When To See A Vet For Testicular Cancer In Dogs?

Contact your vet right away, if you notice any of the following:

  • Swelling of either or both testicles
  • Hematuria (Blood in the urine)
  • Dysuria/ Stranguria (Difficulty urinating)

Food Suggestions For Testicular Cancer In Dogs

  • High Protein, Low Carbs, Good Fats and antioxidants and cancer-fighting nutrients
  • Protein should comprise 40% of dogs’ calories.
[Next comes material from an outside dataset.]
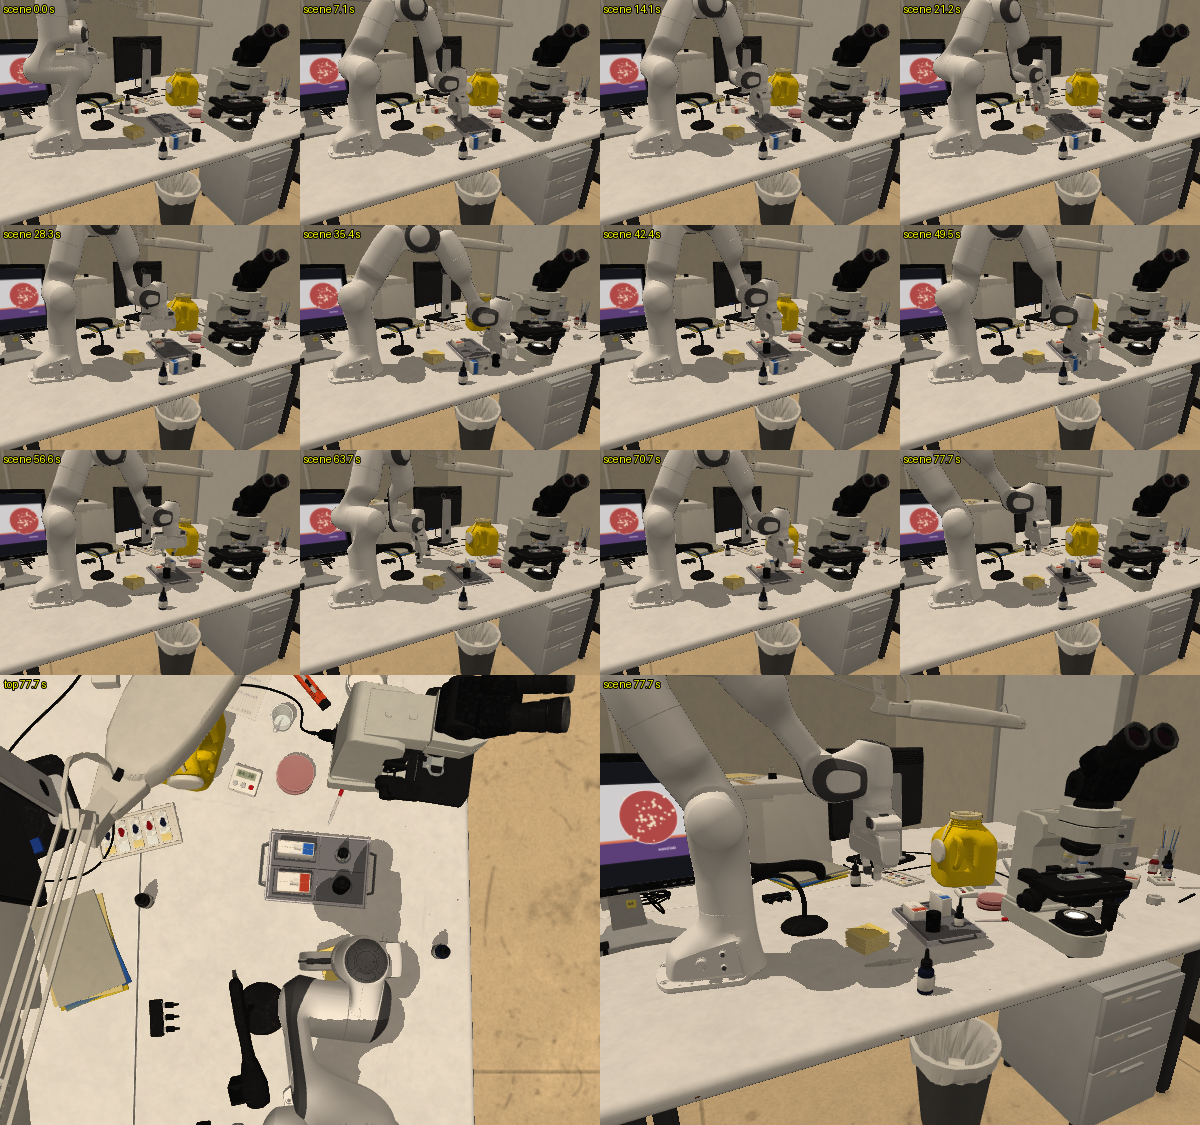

Fresh, lean protein (Lean white fish such as cod, grouper, haddock, lean cuts of beef, pork loin)
  • Fats: Salmon, herring, mackerel, lake trout, tuna and sardines
  • Vitamin-rich fruits and veggies: Legumes, snap peas, green beans, carrots, cauliflower, broccoli, cabbage, tomatoes, citrus fruits, Blueberries, strawberries, cherries etc

Conclusion

If testicular cancer is detected early, before any metastasis has happened, then survival time can be extended with more definitive treatment. If the cancer has metastasized to distant regions, management of disease symptomatically is often performed as long as possible.

The chances of recovery for metastasized testicular cancer are poor. Once quality of life has declined or clinical signs cannot be controlled, Euthanasia may be required.